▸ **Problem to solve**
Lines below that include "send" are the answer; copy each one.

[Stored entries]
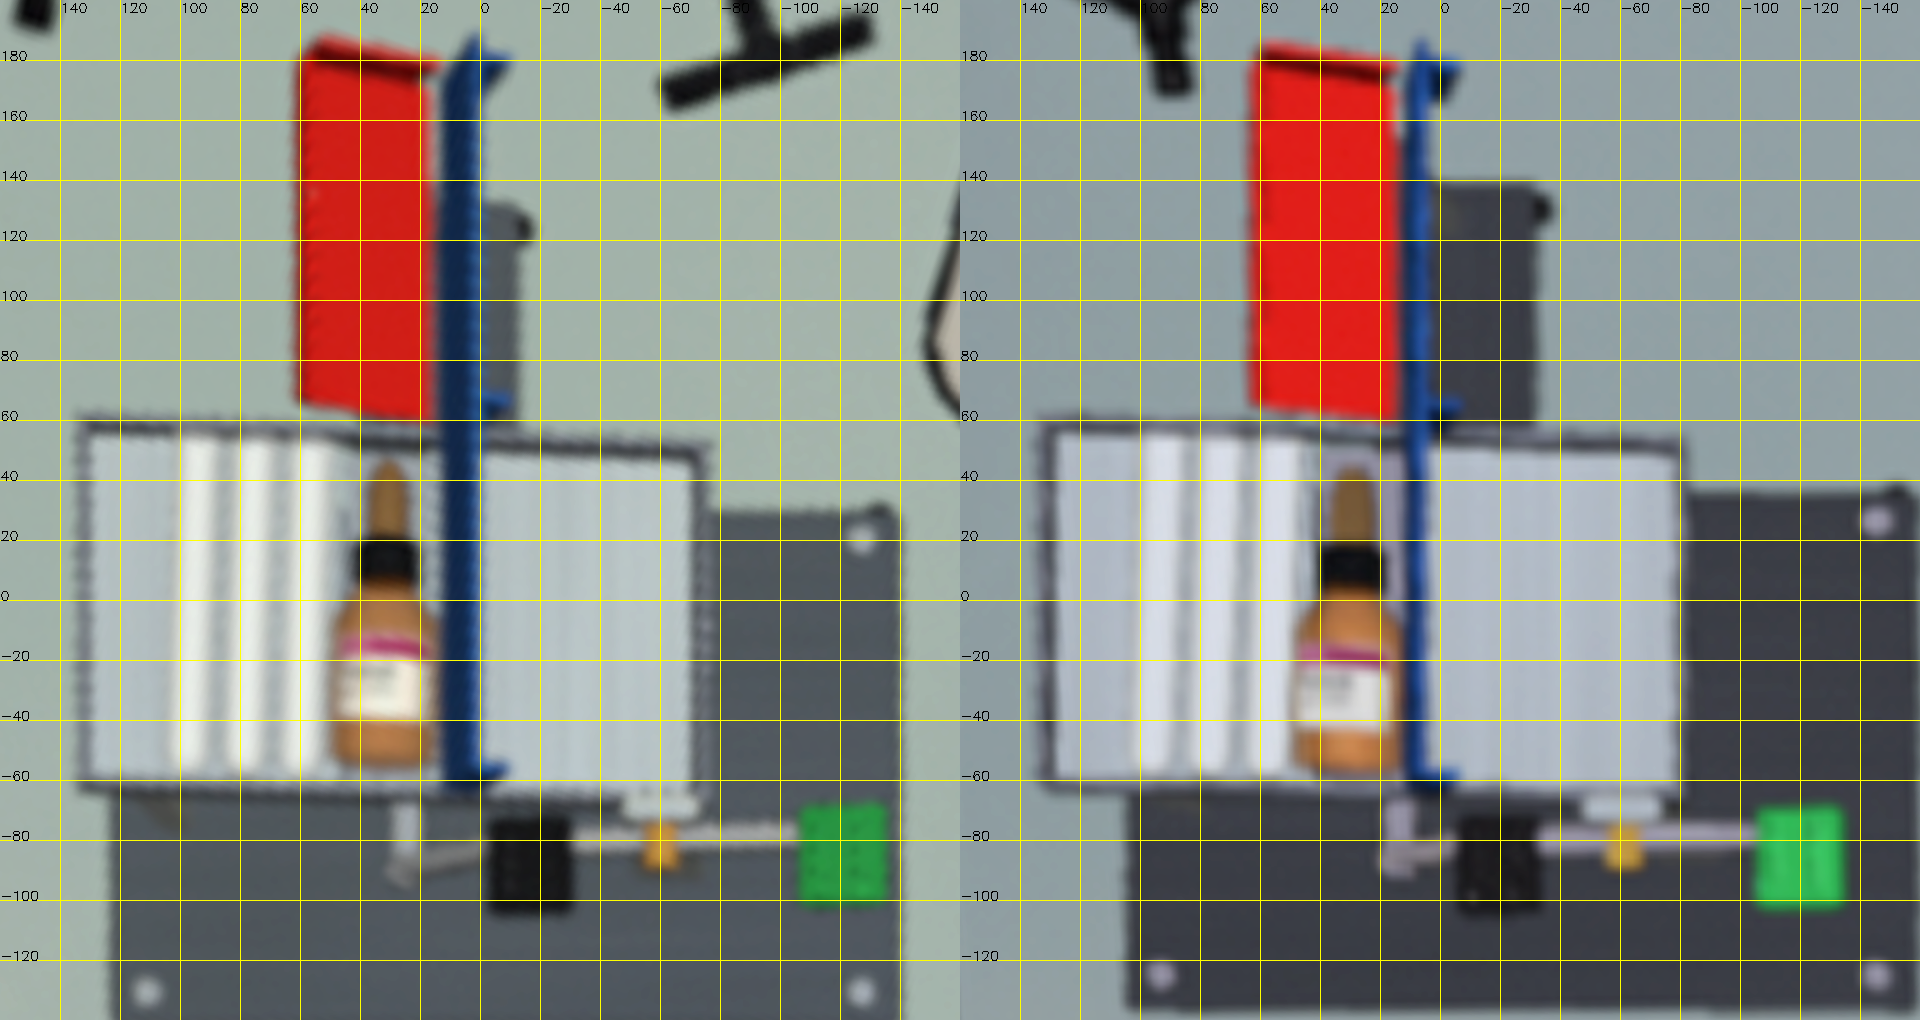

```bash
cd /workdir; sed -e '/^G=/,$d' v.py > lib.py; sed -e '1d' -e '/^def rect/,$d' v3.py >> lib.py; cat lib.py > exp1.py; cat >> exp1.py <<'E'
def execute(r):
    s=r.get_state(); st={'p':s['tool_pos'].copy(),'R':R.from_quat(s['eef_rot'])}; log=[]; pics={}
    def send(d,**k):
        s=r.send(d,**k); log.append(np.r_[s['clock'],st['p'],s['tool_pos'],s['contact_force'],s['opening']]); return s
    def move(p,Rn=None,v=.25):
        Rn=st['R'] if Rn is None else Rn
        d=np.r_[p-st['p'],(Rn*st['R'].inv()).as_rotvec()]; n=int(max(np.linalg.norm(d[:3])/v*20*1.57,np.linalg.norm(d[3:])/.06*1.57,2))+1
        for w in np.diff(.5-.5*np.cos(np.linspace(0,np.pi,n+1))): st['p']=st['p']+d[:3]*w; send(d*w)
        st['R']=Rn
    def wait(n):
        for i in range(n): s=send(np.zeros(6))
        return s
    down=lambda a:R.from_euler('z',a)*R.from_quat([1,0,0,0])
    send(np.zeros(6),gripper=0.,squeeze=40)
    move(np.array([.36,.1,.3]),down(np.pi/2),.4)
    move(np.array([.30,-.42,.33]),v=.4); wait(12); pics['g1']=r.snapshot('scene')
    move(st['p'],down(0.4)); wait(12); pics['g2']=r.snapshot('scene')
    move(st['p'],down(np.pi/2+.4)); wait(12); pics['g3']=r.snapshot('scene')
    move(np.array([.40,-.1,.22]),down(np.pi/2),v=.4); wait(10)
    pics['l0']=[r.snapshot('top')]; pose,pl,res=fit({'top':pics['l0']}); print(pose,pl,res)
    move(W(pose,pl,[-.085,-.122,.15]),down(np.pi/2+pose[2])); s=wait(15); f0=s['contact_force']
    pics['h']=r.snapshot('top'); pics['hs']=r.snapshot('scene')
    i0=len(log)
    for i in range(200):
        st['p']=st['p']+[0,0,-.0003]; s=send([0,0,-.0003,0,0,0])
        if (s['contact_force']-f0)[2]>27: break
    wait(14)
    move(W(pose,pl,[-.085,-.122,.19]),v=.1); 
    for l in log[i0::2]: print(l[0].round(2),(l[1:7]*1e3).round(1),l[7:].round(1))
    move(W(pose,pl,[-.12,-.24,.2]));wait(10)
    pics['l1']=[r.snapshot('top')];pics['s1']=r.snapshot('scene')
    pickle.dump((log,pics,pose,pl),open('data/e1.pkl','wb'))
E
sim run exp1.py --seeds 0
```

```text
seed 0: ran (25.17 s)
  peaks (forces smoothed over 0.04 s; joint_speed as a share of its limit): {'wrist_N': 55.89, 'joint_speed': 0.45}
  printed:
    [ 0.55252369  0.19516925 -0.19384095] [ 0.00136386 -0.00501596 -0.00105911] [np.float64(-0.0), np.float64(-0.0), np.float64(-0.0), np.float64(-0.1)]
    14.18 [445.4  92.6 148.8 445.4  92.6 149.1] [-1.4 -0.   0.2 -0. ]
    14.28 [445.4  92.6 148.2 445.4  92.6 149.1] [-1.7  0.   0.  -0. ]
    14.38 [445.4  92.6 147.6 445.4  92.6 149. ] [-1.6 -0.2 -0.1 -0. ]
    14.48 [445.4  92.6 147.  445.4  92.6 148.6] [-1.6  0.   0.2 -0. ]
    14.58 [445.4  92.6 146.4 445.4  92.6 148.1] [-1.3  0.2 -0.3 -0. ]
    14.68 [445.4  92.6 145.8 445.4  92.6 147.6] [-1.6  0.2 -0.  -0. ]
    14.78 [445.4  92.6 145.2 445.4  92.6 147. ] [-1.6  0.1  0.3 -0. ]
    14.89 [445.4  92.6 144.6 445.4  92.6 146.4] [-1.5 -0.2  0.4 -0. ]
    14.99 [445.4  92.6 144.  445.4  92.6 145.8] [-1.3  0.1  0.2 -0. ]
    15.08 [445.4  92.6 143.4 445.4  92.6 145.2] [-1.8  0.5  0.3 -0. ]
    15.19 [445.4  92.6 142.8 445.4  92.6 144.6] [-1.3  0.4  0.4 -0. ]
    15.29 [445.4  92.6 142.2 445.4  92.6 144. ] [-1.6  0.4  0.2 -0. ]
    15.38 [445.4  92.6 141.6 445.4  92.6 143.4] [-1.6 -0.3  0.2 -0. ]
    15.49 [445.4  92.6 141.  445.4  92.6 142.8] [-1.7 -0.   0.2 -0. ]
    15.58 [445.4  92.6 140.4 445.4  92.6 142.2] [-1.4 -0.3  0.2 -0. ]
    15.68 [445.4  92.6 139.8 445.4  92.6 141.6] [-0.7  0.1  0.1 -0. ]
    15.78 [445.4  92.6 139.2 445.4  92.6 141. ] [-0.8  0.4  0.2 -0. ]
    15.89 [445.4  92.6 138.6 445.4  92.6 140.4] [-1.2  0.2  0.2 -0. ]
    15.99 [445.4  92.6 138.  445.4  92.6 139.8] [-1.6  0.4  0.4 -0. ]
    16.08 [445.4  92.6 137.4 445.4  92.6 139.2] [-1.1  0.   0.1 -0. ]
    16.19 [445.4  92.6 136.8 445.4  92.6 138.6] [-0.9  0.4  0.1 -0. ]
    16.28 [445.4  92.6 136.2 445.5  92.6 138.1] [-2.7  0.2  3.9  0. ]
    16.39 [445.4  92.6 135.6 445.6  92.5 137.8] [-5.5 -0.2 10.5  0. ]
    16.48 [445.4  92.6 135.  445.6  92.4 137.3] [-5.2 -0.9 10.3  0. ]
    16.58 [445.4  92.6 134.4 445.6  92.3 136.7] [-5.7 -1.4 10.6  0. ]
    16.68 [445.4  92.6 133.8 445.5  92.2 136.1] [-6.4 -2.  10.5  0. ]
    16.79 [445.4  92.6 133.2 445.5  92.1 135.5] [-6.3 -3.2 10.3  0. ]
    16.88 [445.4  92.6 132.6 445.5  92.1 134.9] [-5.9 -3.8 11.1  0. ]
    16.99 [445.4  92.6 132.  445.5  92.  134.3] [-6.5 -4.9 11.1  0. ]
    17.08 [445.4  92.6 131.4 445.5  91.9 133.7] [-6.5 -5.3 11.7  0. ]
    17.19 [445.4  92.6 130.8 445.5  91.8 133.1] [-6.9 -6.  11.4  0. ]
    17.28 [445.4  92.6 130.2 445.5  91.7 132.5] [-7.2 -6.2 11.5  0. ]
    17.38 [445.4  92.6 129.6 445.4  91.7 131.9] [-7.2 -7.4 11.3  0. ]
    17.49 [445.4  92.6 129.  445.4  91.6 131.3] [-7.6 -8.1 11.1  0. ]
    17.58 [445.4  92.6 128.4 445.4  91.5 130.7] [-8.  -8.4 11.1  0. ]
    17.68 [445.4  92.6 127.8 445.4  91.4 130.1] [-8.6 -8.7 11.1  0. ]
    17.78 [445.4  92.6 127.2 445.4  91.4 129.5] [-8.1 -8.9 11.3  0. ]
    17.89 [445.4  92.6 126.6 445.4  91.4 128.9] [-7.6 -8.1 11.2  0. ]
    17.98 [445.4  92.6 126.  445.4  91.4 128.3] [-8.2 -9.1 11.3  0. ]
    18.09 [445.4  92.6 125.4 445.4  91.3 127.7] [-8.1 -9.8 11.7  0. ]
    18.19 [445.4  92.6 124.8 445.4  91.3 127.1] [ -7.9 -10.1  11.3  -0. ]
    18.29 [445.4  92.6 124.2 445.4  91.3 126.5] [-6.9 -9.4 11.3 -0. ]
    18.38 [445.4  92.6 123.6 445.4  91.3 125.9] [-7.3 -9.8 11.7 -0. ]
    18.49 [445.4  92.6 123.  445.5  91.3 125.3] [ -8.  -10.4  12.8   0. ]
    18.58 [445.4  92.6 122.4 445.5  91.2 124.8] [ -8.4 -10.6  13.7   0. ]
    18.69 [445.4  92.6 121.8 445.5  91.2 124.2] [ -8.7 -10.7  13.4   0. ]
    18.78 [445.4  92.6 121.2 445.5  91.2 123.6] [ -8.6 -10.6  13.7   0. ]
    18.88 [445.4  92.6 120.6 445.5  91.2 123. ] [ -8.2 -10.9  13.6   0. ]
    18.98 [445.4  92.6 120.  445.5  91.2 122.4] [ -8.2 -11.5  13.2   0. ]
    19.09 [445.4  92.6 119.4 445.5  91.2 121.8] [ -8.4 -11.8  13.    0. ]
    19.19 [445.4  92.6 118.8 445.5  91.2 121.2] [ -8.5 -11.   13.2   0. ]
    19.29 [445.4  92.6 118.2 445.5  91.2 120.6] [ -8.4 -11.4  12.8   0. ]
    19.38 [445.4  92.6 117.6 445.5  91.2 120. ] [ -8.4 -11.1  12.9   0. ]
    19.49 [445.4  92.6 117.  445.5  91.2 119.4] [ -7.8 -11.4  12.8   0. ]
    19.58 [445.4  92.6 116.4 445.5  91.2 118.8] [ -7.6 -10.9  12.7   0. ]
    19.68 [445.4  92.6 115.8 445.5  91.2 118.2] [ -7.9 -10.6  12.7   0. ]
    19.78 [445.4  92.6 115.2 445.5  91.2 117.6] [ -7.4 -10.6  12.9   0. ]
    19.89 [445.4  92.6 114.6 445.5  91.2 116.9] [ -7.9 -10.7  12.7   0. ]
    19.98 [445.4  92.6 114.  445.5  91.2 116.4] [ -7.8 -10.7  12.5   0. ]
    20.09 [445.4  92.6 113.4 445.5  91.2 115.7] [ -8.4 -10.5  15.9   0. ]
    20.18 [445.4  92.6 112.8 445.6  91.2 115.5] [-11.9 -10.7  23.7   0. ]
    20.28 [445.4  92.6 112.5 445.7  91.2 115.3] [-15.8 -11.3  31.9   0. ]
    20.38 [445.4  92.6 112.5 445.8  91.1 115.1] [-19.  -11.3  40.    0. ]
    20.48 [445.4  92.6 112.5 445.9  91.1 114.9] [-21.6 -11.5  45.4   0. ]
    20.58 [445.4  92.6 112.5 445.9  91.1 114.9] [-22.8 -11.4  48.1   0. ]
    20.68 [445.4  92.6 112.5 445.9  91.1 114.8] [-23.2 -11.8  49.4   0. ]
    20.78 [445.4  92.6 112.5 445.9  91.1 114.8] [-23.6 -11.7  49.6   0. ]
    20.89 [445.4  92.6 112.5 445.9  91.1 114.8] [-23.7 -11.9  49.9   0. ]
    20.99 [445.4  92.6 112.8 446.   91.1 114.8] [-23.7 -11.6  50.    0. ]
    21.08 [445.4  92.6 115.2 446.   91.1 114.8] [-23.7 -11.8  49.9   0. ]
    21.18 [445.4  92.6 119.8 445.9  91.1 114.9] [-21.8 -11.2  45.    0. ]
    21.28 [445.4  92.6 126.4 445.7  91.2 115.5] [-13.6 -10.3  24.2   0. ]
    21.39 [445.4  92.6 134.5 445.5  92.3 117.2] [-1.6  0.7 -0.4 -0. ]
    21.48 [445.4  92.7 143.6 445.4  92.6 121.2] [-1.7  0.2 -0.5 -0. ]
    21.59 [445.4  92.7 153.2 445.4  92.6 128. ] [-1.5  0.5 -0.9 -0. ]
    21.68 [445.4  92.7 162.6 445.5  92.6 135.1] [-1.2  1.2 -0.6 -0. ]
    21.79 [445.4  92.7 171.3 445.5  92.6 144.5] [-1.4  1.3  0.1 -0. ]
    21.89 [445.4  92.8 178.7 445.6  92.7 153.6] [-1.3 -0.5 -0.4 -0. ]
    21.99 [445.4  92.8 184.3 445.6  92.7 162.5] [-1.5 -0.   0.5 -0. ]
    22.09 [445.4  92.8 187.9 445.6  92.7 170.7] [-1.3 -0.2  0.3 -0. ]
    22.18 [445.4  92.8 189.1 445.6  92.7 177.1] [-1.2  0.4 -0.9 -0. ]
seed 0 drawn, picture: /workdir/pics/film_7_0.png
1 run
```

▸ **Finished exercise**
    def send(d,**k):
        s=r.send(d,**k); log.append(np.r_[s['clock'],st['p'],s['tool_pos'],s['contact_force'],s['opening']]); return s
        for w in np.diff(.5-.5*np.cos(np.linspace(0,np.pi,n+1))): st['p']=st['p']+d[:3]*w; send(d*w)
        for i in range(n): s=send(np.zeros(6))
    send(np.zeros(6),gripper=0.,squeeze=40)
        st['p']=st['p']+[0,0,-.0003]; s=send([0,0,-.0003,0,0,0])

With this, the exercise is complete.